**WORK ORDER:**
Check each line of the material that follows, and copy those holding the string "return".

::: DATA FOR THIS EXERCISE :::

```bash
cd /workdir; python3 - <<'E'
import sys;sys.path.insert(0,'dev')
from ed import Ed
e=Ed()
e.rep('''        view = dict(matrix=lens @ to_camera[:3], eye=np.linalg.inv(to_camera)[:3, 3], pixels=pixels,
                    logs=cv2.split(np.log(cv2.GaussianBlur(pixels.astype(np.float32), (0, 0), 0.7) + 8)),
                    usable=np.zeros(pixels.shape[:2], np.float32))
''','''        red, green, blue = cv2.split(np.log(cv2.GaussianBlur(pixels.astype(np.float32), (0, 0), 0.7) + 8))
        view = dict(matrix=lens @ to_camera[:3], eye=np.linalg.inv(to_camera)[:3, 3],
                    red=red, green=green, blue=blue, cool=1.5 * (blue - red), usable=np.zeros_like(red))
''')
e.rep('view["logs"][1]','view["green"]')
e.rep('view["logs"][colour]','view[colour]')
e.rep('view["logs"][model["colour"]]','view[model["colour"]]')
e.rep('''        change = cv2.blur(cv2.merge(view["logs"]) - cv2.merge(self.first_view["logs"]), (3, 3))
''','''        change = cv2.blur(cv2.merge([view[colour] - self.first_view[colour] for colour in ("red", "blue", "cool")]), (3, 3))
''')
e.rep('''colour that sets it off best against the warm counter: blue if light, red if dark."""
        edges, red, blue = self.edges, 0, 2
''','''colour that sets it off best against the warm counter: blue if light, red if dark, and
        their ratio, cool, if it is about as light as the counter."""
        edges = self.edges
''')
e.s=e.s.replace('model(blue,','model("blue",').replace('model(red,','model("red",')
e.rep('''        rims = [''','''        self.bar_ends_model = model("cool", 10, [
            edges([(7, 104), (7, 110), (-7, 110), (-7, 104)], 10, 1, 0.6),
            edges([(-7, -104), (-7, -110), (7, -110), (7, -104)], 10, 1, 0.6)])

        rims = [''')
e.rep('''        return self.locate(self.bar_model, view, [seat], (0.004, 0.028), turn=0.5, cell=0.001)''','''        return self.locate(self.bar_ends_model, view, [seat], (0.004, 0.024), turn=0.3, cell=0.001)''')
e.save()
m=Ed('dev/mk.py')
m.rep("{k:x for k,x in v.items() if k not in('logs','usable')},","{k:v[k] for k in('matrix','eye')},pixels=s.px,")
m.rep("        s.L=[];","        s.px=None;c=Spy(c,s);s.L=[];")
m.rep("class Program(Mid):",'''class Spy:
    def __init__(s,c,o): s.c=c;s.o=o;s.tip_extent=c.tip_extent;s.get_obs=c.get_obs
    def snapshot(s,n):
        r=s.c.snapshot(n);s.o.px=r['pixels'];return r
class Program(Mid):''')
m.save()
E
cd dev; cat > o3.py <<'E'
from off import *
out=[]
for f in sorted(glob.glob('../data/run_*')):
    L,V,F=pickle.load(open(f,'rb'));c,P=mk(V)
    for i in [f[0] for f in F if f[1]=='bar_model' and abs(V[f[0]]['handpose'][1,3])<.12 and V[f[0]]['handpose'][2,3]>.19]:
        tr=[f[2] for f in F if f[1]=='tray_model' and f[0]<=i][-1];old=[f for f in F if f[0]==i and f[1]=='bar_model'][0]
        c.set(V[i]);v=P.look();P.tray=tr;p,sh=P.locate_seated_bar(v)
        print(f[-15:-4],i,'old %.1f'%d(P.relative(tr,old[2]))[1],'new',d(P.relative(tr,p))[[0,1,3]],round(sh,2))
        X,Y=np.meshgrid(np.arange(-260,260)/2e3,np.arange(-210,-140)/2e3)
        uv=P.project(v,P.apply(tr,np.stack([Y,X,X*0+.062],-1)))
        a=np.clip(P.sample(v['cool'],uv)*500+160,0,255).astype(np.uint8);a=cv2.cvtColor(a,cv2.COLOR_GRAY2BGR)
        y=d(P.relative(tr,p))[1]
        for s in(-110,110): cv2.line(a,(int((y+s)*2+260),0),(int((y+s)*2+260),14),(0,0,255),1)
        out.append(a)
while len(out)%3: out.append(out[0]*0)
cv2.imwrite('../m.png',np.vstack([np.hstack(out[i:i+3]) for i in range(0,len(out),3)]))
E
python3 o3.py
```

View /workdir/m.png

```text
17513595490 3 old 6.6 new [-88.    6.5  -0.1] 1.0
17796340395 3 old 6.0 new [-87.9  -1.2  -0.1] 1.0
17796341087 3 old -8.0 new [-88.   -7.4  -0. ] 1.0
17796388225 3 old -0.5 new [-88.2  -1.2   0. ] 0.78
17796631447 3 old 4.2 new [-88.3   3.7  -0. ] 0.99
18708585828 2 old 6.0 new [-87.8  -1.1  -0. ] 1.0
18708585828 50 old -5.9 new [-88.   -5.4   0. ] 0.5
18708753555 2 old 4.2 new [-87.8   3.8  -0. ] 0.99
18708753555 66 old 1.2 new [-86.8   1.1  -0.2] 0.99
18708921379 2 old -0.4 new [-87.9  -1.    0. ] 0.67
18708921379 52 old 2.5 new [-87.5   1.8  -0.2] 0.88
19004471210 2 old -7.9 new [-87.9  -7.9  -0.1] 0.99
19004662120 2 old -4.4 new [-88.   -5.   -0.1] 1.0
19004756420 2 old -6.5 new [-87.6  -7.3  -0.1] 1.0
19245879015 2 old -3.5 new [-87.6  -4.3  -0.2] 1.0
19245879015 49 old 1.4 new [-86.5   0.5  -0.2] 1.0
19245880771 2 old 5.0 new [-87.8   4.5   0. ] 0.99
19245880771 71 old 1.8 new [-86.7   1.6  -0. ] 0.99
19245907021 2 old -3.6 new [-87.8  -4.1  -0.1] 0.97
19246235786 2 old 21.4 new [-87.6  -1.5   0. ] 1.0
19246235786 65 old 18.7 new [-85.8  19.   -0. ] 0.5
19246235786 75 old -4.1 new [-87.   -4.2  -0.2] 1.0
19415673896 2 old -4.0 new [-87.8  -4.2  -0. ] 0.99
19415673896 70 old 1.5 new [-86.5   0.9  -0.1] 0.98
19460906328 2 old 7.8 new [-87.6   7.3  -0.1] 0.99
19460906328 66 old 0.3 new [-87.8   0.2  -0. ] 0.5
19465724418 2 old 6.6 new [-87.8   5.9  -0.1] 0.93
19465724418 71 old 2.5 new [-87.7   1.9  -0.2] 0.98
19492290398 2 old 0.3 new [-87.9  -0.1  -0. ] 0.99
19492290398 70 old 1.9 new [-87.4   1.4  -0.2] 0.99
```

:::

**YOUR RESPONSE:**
e.rep('''        return self.locate(self.bar_model, view, [seat], (0.004, 0.028), turn=0.5, cell=0.001)''','''        return self.locate(self.bar_ends_model, view, [seat], (0.004, 0.024), turn=0.3, cell=0.001)''')
        r=s.c.snapshot(n);s.o.px=r['pixels'];return r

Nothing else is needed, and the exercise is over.